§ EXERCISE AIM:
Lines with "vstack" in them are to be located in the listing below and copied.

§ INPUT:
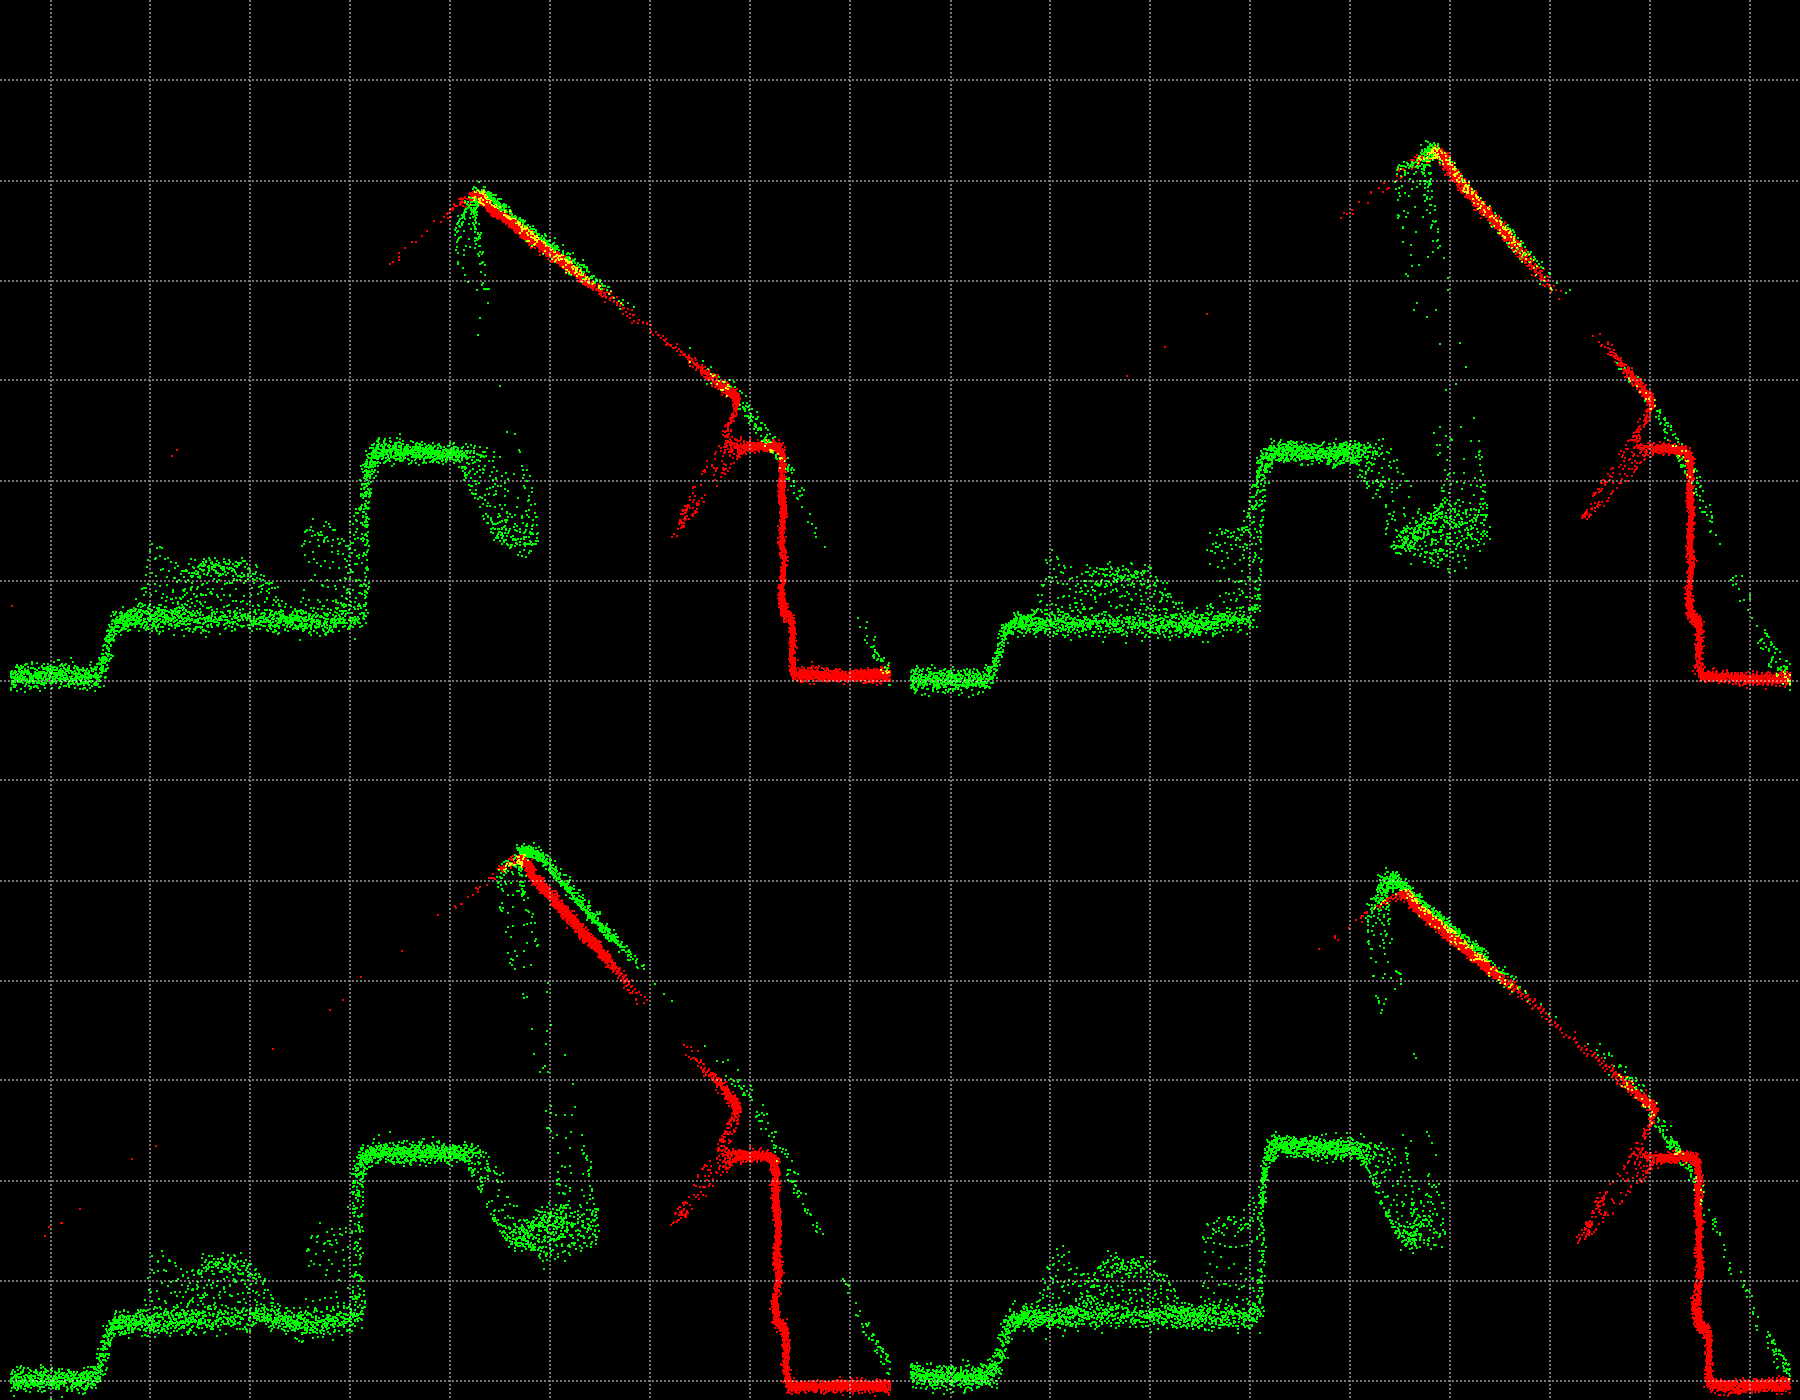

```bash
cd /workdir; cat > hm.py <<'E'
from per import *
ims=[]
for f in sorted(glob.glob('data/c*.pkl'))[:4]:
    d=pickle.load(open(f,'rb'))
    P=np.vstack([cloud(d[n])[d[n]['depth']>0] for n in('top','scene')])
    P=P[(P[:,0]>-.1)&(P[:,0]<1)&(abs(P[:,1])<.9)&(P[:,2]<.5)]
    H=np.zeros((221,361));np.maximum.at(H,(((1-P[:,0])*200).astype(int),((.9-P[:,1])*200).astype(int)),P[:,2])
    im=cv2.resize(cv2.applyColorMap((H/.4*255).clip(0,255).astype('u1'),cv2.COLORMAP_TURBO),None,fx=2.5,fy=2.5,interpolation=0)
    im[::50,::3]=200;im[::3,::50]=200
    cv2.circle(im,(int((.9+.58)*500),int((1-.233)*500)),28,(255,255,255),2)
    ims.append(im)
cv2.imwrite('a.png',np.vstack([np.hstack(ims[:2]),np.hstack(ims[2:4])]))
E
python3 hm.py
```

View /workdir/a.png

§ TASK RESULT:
    P=np.vstack([cloud(d[n])[d[n]['depth']>0] for n in('top','scene')])
cv2.imwrite('a.png',np.vstack([np.hstack(ims[:2]),np.hstack(ims[2:4])]))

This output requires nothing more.